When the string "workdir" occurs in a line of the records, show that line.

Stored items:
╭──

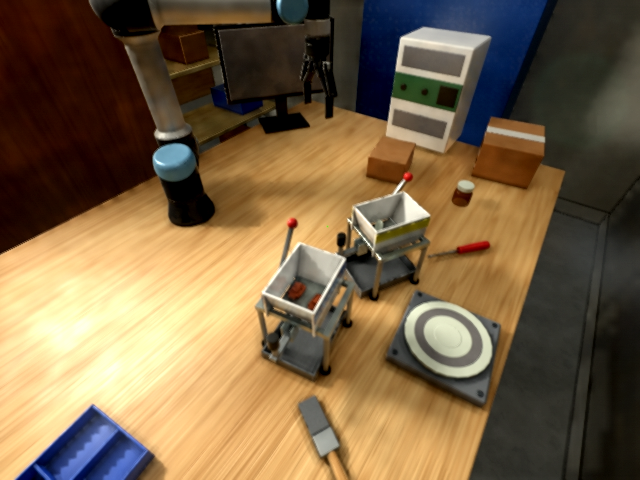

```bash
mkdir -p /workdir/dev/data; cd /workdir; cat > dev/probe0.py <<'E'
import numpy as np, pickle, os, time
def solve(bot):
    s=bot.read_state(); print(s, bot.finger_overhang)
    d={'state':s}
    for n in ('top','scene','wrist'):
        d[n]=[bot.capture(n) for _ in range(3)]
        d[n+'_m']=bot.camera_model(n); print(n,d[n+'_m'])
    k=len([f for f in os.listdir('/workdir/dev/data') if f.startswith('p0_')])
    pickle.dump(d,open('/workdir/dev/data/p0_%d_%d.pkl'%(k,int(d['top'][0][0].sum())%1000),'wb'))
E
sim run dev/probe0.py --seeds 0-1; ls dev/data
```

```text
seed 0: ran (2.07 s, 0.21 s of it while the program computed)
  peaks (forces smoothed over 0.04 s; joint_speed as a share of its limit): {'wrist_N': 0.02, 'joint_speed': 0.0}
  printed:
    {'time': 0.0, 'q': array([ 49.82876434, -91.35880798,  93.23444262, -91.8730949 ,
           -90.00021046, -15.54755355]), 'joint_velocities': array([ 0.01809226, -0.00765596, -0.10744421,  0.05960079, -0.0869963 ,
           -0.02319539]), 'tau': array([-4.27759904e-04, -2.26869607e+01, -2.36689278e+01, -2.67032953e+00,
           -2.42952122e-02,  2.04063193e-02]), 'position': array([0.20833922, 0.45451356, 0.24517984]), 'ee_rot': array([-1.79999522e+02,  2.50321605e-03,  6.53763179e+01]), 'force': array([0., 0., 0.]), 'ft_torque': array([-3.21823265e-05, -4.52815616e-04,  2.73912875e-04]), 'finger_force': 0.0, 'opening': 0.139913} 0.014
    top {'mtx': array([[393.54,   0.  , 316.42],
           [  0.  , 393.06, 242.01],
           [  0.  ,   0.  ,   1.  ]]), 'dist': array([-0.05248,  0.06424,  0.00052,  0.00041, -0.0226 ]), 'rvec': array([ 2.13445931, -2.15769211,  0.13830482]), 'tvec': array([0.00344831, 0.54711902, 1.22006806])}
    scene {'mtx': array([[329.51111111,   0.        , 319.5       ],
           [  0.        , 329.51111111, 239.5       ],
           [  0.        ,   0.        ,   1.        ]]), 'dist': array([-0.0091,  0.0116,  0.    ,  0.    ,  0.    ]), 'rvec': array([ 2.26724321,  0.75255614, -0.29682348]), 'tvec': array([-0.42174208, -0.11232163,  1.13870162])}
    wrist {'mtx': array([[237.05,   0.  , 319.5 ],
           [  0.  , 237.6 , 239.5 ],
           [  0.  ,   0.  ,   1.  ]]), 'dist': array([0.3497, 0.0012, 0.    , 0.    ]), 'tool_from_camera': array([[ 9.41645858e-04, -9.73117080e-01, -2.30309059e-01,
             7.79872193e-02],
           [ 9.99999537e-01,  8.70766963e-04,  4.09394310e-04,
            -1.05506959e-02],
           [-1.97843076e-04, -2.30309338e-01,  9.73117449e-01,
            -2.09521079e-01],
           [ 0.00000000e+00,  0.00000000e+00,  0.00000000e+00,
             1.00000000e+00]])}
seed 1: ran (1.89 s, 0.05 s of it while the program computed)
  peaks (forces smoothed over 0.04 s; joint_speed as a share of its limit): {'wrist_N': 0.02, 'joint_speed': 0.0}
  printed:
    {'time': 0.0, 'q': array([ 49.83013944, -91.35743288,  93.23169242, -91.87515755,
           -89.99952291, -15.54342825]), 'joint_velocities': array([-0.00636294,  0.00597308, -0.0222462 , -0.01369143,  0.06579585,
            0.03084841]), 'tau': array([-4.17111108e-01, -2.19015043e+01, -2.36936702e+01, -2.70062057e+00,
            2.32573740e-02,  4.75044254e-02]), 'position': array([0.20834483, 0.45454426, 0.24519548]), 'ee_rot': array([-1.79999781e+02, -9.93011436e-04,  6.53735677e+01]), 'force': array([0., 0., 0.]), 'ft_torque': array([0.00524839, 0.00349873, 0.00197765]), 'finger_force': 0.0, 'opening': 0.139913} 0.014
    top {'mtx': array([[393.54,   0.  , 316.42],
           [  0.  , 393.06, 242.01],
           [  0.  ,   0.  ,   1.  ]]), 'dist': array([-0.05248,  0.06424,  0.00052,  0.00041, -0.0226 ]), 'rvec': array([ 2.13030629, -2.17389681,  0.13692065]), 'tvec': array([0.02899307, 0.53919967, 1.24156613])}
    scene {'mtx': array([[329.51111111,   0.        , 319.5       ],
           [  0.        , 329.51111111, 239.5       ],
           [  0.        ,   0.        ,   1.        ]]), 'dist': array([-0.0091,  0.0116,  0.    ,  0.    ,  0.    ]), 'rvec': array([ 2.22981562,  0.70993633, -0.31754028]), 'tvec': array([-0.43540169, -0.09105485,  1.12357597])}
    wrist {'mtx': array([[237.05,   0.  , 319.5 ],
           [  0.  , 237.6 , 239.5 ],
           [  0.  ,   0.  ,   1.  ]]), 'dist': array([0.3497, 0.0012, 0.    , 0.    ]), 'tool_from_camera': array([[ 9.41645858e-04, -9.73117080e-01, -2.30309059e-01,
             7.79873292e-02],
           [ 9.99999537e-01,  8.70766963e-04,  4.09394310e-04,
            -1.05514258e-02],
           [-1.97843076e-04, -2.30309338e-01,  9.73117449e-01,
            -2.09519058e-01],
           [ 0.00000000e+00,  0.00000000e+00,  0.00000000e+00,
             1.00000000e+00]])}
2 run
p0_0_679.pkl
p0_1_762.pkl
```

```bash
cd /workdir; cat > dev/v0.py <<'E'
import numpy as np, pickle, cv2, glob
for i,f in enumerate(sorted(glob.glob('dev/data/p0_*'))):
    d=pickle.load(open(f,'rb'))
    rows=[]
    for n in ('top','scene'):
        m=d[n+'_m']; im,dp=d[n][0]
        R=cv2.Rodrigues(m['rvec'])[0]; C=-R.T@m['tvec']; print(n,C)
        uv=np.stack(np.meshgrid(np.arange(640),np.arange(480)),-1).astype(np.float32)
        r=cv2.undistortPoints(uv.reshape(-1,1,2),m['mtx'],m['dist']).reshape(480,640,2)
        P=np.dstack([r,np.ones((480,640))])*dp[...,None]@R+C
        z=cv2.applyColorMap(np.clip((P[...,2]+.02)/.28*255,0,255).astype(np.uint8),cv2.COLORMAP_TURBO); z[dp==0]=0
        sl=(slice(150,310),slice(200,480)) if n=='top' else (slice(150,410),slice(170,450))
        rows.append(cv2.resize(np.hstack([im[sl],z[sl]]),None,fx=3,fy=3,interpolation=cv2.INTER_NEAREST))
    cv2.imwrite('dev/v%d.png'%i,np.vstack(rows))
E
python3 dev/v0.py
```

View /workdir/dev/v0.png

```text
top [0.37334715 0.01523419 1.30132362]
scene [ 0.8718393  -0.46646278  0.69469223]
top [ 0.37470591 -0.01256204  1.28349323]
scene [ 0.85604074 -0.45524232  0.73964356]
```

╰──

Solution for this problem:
mkdir -p /workdir/dev/data; cd /workdir; cat > dev/probe0.py <<'E'
    k=len([f for f in os.listdir('/workdir/dev/data') if f.startswith('p0_')])
    pickle.dump(d,open('/workdir/dev/data/p0_%d_%d.pkl'%(k,int(d['top'][0][0].sum())%1000),'wb'))
cd /workdir; cat > dev/v0.py <<'E'
View /workdir/dev/v0.png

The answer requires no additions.